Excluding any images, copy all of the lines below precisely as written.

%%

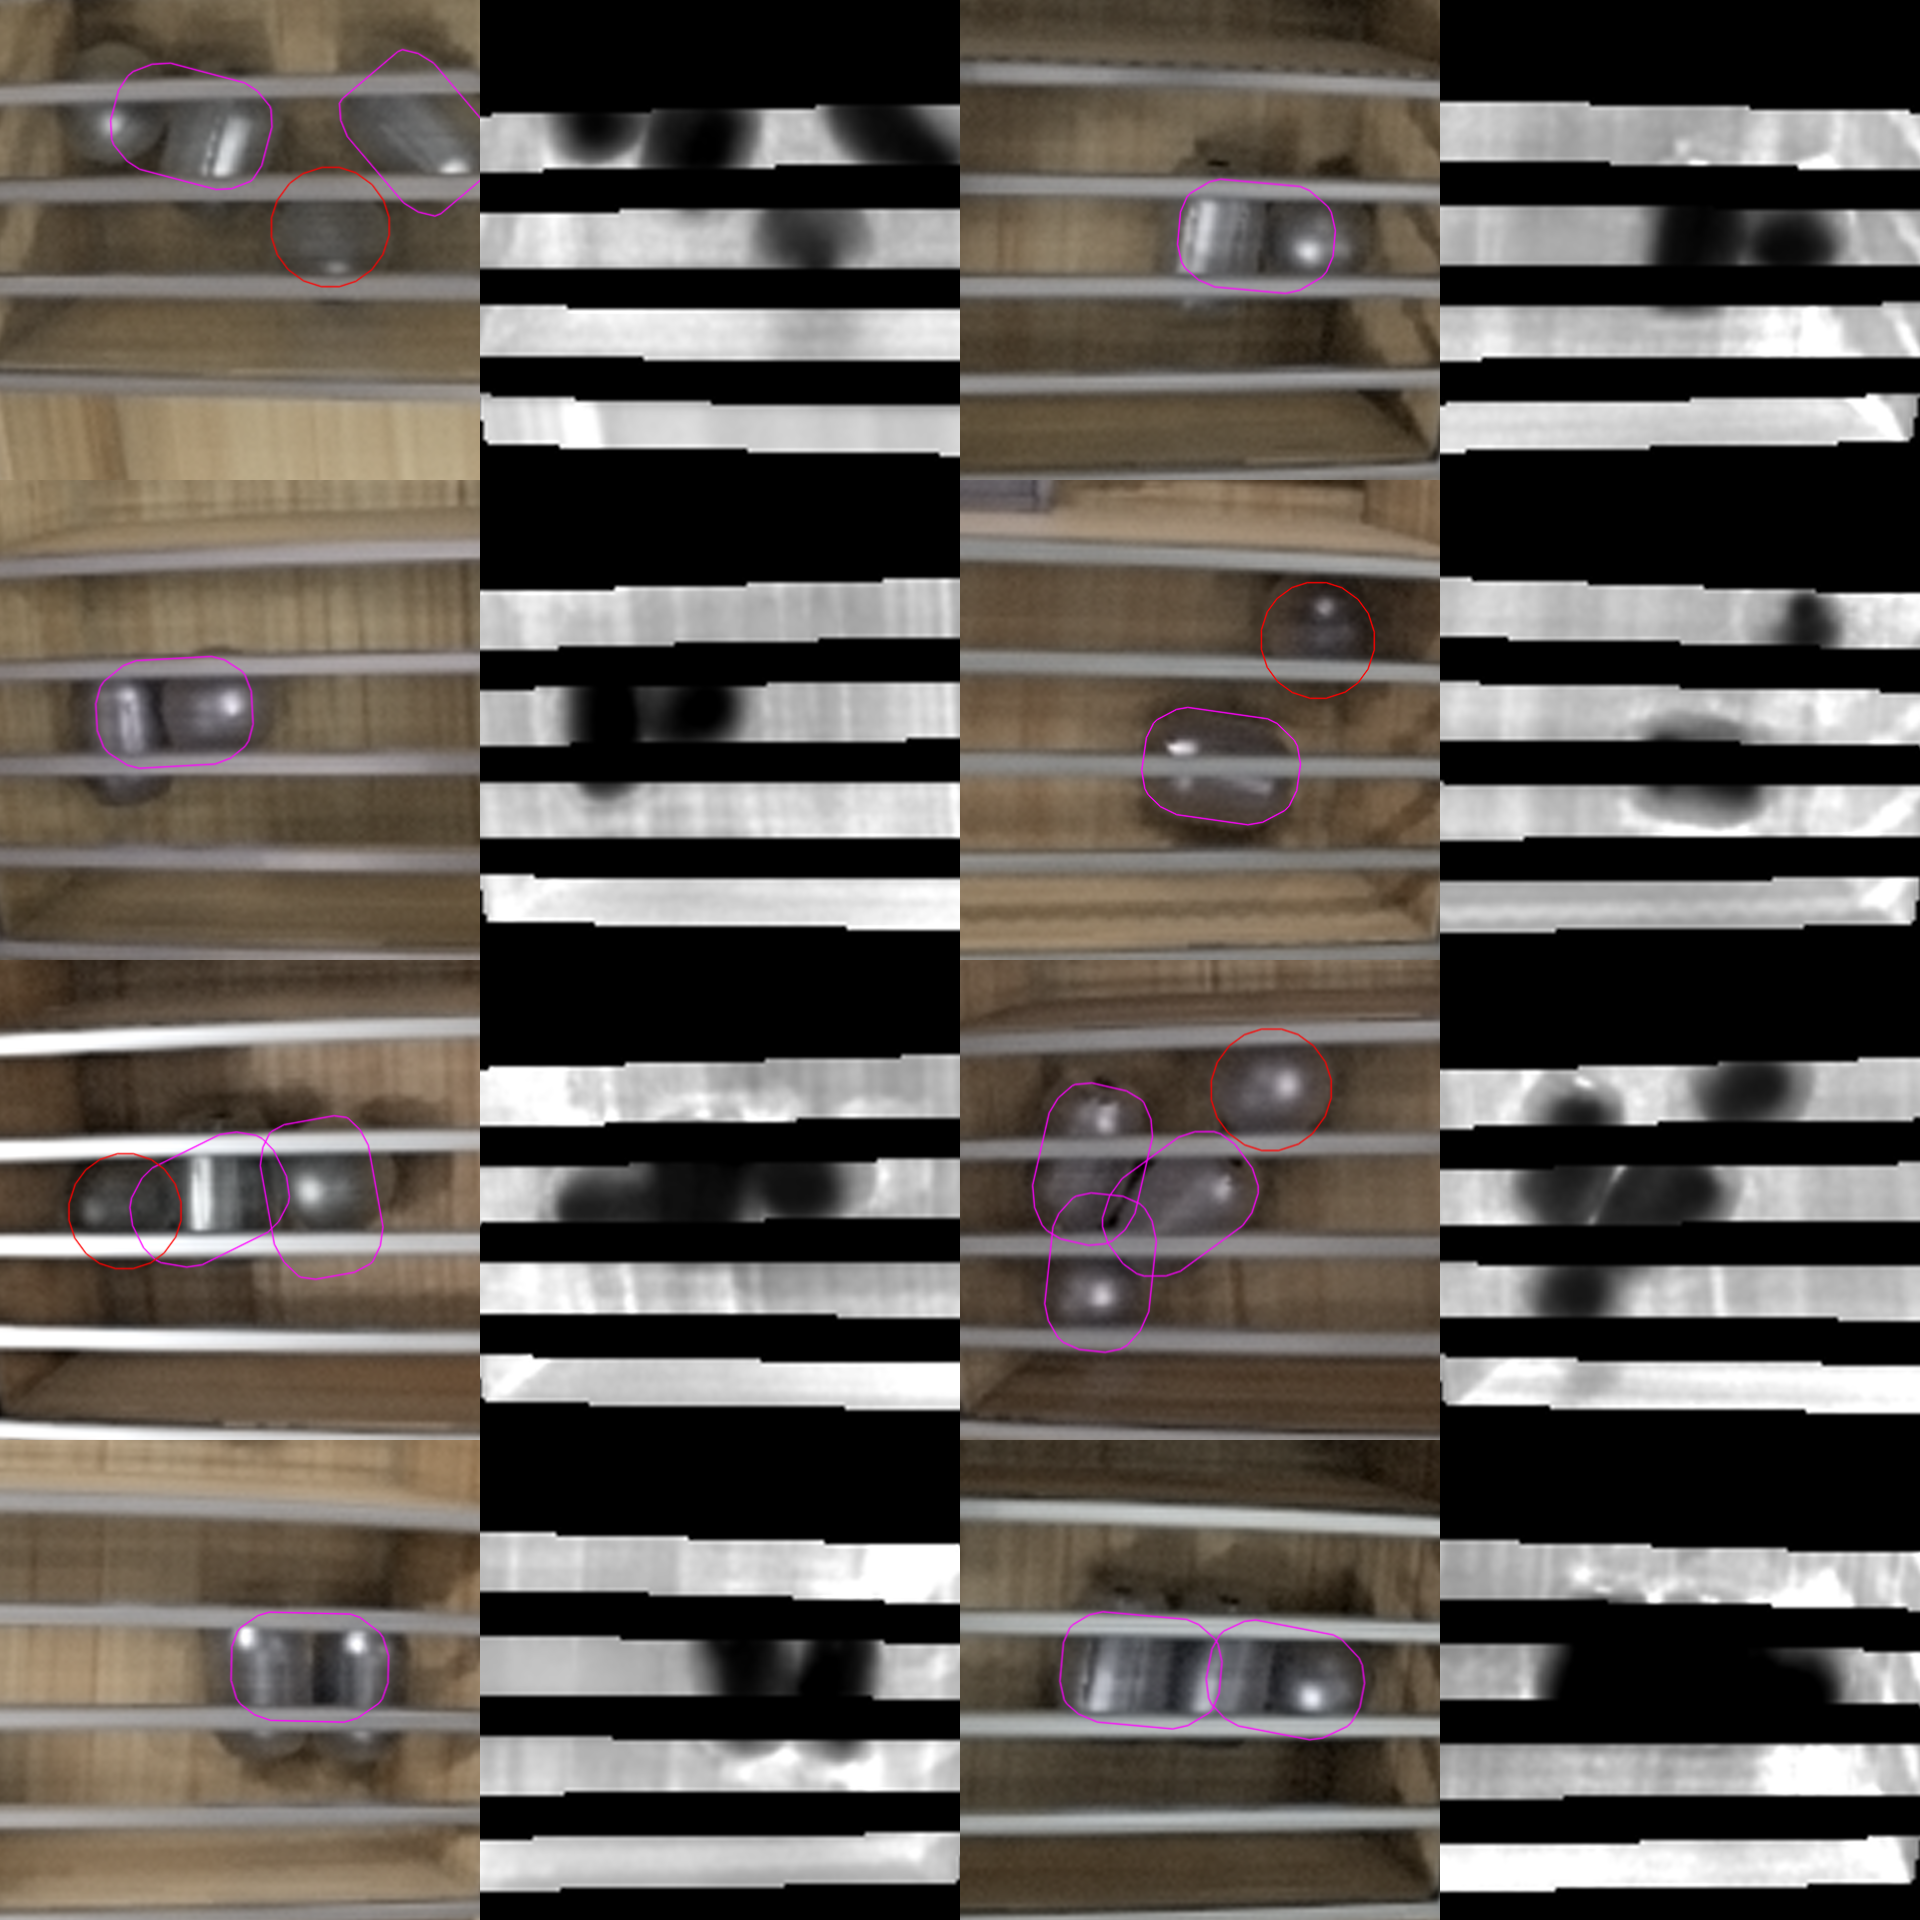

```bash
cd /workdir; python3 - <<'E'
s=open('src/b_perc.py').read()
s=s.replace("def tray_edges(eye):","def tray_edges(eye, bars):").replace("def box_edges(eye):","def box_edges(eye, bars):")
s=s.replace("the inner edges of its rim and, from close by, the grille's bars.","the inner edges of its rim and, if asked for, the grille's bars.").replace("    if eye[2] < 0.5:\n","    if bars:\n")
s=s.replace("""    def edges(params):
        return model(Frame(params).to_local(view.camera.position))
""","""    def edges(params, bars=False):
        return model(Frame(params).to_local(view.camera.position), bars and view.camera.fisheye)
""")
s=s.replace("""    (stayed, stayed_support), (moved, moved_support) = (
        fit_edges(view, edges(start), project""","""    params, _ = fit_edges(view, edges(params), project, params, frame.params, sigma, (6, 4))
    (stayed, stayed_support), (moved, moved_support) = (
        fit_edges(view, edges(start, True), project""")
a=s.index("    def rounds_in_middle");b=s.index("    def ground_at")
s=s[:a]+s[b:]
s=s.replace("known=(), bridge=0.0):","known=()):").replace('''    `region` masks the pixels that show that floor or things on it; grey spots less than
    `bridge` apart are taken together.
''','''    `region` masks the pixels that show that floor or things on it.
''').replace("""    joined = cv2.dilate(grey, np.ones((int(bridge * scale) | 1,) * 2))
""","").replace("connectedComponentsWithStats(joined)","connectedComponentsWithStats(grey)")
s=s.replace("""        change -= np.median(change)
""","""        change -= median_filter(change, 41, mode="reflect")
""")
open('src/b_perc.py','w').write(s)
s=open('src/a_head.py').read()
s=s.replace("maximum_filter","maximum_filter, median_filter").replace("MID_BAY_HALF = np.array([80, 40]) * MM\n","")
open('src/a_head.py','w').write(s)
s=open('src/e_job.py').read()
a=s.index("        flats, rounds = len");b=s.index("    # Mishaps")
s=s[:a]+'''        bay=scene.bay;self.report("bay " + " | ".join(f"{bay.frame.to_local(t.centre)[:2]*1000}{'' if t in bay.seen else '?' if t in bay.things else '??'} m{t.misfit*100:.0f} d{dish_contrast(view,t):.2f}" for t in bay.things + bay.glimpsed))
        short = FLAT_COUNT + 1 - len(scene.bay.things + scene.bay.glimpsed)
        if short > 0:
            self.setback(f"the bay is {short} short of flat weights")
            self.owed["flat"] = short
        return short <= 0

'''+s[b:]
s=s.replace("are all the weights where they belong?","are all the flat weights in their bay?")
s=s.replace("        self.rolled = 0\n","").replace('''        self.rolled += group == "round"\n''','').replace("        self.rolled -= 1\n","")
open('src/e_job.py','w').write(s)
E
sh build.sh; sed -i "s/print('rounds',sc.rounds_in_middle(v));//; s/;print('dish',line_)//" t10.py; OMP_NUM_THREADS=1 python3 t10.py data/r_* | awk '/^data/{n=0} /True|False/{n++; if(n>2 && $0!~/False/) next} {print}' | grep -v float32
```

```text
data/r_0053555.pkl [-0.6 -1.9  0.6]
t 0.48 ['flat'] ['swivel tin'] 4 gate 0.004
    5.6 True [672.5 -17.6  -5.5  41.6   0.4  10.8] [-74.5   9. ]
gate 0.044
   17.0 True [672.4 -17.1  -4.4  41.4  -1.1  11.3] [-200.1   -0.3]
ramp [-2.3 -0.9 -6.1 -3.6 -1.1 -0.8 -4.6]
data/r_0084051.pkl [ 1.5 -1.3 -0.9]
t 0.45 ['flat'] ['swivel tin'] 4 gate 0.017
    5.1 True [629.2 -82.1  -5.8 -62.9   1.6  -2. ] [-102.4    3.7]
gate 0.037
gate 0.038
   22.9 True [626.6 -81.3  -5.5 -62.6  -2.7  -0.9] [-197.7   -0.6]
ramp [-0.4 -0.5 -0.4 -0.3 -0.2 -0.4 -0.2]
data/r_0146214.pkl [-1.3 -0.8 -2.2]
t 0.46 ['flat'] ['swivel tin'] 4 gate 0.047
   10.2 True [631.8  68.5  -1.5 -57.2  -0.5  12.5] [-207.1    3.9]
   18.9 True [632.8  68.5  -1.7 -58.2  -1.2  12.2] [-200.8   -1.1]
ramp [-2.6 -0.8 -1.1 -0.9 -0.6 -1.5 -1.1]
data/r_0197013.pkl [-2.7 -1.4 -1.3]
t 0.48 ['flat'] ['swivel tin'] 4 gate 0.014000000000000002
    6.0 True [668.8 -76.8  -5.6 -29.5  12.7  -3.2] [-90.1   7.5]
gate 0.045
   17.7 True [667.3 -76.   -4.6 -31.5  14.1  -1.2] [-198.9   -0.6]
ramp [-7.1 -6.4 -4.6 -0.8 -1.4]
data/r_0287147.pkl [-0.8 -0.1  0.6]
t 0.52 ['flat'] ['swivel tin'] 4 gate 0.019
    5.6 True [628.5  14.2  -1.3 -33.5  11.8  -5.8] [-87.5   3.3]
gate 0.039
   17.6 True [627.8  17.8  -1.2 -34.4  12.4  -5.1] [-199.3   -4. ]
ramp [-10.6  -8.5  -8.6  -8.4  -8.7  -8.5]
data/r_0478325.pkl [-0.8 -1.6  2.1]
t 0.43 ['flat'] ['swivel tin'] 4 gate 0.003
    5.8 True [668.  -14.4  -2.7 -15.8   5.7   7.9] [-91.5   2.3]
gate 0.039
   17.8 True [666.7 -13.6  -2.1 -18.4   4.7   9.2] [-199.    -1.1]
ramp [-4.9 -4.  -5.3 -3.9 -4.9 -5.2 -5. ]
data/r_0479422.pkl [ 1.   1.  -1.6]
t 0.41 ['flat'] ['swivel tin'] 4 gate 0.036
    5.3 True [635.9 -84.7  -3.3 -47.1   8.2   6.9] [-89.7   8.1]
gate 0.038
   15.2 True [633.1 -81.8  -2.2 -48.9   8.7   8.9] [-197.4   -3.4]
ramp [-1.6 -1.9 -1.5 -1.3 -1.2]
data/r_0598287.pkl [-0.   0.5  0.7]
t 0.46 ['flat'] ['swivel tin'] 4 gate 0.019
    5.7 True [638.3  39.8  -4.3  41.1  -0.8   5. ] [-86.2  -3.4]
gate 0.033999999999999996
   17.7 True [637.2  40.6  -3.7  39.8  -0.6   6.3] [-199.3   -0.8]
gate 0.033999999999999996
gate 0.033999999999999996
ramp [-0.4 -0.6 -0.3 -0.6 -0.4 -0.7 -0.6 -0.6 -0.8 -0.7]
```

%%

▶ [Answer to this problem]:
```bash
cd /workdir; python3 - <<'E'
s=open('src/b_perc.py').read()
s=s.replace("def tray_edges(eye):","def tray_edges(eye, bars):").replace("def box_edges(eye):","def box_edges(eye, bars):")
s=s.replace("the inner edges of its rim and, from close by, the grille's bars.","the inner edges of its rim and, if asked for, the grille's bars.").replace("    if eye[2] < 0.5:\n","    if bars:\n")
s=s.replace("""    def edges(params):
        return model(Frame(params).to_local(view.camera.position))
""","""    def edges(params, bars=False):
        return model(Frame(params).to_local(view.camera.position), bars and view.camera.fisheye)
""")
s=s.replace("""    (stayed, stayed_support), (moved, moved_support) = (
        fit_edges(view, edges(start), project""","""    params, _ = fit_edges(view, edges(params), project, params, frame.params, sigma, (6, 4))
    (stayed, stayed_support), (moved, moved_support) = (
        fit_edges(view, edges(start, True), project""")
a=s.index("    def rounds_in_middle");b=s.index("    def ground_at")
s=s[:a]+s[b:]
s=s.replace("known=(), bridge=0.0):","known=()):").replace('''    `region` masks the pixels that show that floor or things on it; grey spots less than
    `bridge` apart are taken together.
''','''    `region` masks the pixels that show that floor or things on it.
''').replace("""    joined = cv2.dilate(grey, np.ones((int(bridge * scale) | 1,) * 2))
""","").replace("connectedComponentsWithStats(joined)","connectedComponentsWithStats(grey)")
s=s.replace("""        change -= np.median(change)
""","""        change -= median_filter(change, 41, mode="reflect")
""")
open('src/b_perc.py','w').write(s)
s=open('src/a_head.py').read()
s=s.replace("maximum_filter","maximum_filter, median_filter").replace("MID_BAY_HALF = np.array([80, 40]) * MM\n","")
open('src/a_head.py','w').write(s)
s=open('src/e_job.py').read()
a=s.index("        flats, rounds = len");b=s.index("    # Mishaps")
s=s[:a]+'''        bay=scene.bay;self.report("bay " + " | ".join(f"{bay.frame.to_local(t.centre)[:2]*1000}{'' if t in bay.seen else '?' if t in bay.things else '??'} m{t.misfit*100:.0f} d{dish_contrast(view,t):.2f}" for t in bay.things + bay.glimpsed))
        short = FLAT_COUNT + 1 - len(scene.bay.things + scene.bay.glimpsed)
        if short > 0:
            self.setback(f"the bay is {short} short of flat weights")
            self.owed["flat"] = short
        return short <= 0

'''+s[b:]
s=s.replace("are all the weights where they belong?","are all the flat weights in their bay?")
s=s.replace("        self.rolled = 0\n","").replace('''        self.rolled += group == "round"\n''','').replace("        self.rolled -= 1\n","")
open('src/e_job.py','w').write(s)
E
sh build.sh; sed -i "s/print('rounds',sc.rounds_in_middle(v));//; s/;print('dish',line_)//" t10.py; OMP_NUM_THREADS=1 python3 t10.py data/r_* | awk '/^data/{n=0} /True|False/{n++; if(n>2 && $0!~/False/) next} {print}' | grep -v float32
```

```text
data/r_0053555.pkl [-0.6 -1.9  0.6]
t 0.48 ['flat'] ['swivel tin'] 4 gate 0.004
    5.6 True [672.5 -17.6  -5.5  41.6   0.4  10.8] [-74.5   9. ]
gate 0.044
   17.0 True [672.4 -17.1  -4.4  41.4  -1.1  11.3] [-200.1   -0.3]
ramp [-2.3 -0.9 -6.1 -3.6 -1.1 -0.8 -4.6]
data/r_0084051.pkl [ 1.5 -1.3 -0.9]
t 0.45 ['flat'] ['swivel tin'] 4 gate 0.017
    5.1 True [629.2 -82.1  -5.8 -62.9   1.6  -2. ] [-102.4    3.7]
gate 0.037
gate 0.038
   22.9 True [626.6 -81.3  -5.5 -62.6  -2.7  -0.9] [-197.7   -0.6]
ramp [-0.4 -0.5 -0.4 -0.3 -0.2 -0.4 -0.2]
data/r_0146214.pkl [-1.3 -0.8 -2.2]
t 0.46 ['flat'] ['swivel tin'] 4 gate 0.047
   10.2 True [631.8  68.5  -1.5 -57.2  -0.5  12.5] [-207.1    3.9]
   18.9 True [632.8  68.5  -1.7 -58.2  -1.2  12.2] [-200.8   -1.1]
ramp [-2.6 -0.8 -1.1 -0.9 -0.6 -1.5 -1.1]
data/r_0197013.pkl [-2.7 -1.4 -1.3]
t 0.48 ['flat'] ['swivel tin'] 4 gate 0.014000000000000002
    6.0 True [668.8 -76.8  -5.6 -29.5  12.7  -3.2] [-90.1   7.5]
gate 0.045
   17.7 True [667.3 -76.   -4.6 -31.5  14.1  -1.2] [-198.9   -0.6]
ramp [-7.1 -6.4 -4.6 -0.8 -1.4]
data/r_0287147.pkl [-0.8 -0.1  0.6]
t 0.52 ['flat'] ['swivel tin'] 4 gate 0.019
    5.6 True [628.5  14.2  -1.3 -33.5  11.8  -5.8] [-87.5   3.3]
gate 0.039
   17.6 True [627.8  17.8  -1.2 -34.4  12.4  -5.1] [-199.3   -4. ]
ramp [-10.6  -8.5  -8.6  -8.4  -8.7  -8.5]
data/r_0478325.pkl [-0.8 -1.6  2.1]
t 0.43 ['flat'] ['swivel tin'] 4 gate 0.003
    5.8 True [668.  -14.4  -2.7 -15.8   5.7   7.9] [-91.5   2.3]
gate 0.039
   17.8 True [666.7 -13.6  -2.1 -18.4   4.7   9.2] [-199.    -1.1]
ramp [-4.9 -4.  -5.3 -3.9 -4.9 -5.2 -5. ]
data/r_0479422.pkl [ 1.   1.  -1.6]
t 0.41 ['flat'] ['swivel tin'] 4 gate 0.036
    5.3 True [635.9 -84.7  -3.3 -47.1   8.2   6.9] [-89.7   8.1]
gate 0.038
   15.2 True [633.1 -81.8  -2.2 -48.9   8.7   8.9] [-197.4   -3.4]
ramp [-1.6 -1.9 -1.5 -1.3 -1.2]
data/r_0598287.pkl [-0.   0.5  0.7]
t 0.46 ['flat'] ['swivel tin'] 4 gate 0.019
    5.7 True [638.3  39.8  -4.3  41.1  -0.8   5. ] [-86.2  -3.4]
gate 0.033999999999999996
   17.7 True [637.2  40.6  -3.7  39.8  -0.6   6.3] [-199.3   -0.8]
gate 0.033999999999999996
gate 0.033999999999999996
ramp [-0.4 -0.6 -0.3 -0.6 -0.4 -0.7 -0.6 -0.6 -0.8 -0.7]
```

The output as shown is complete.